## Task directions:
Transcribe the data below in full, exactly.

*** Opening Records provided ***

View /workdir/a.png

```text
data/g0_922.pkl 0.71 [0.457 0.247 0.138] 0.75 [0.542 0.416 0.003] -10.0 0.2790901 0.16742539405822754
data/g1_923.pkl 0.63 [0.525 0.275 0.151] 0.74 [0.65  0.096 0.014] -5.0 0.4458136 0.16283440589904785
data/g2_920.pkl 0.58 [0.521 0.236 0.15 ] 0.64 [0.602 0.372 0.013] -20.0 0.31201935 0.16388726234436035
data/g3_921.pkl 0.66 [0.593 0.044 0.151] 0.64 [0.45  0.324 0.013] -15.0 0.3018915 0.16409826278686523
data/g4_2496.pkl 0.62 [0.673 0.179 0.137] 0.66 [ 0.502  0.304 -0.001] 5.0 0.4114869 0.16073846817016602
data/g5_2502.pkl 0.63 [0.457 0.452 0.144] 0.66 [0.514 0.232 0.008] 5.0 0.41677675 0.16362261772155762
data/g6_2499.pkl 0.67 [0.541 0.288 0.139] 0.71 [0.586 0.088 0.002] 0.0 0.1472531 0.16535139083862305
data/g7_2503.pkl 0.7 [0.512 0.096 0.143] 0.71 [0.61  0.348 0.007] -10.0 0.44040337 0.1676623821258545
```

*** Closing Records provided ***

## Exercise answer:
View /workdir/a.png

```text
data/g0_922.pkl 0.71 [0.457 0.247 0.138] 0.75 [0.542 0.416 0.003] -10.0 0.2790901 0.16742539405822754
data/g1_923.pkl 0.63 [0.525 0.275 0.151] 0.74 [0.65  0.096 0.014] -5.0 0.4458136 0.16283440589904785
data/g2_920.pkl 0.58 [0.521 0.236 0.15 ] 0.64 [0.602 0.372 0.013] -20.0 0.31201935 0.16388726234436035
data/g3_921.pkl 0.66 [0.593 0.044 0.151] 0.64 [0.45  0.324 0.013] -15.0 0.3018915 0.16409826278686523
data/g4_2496.pkl 0.62 [0.673 0.179 0.137] 0.66 [ 0.502  0.304 -0.001] 5.0 0.4114869 0.16073846817016602
data/g5_2502.pkl 0.63 [0.457 0.452 0.144] 0.66 [0.514 0.232 0.008] 5.0 0.41677675 0.16362261772155762
data/g6_2499.pkl 0.67 [0.541 0.288 0.139] 0.71 [0.586 0.088 0.002] 0.0 0.1472531 0.16535139083862305
data/g7_2503.pkl 0.7 [0.512 0.096 0.143] 0.71 [0.61  0.348 0.007] -10.0 0.44040337 0.1676623821258545
```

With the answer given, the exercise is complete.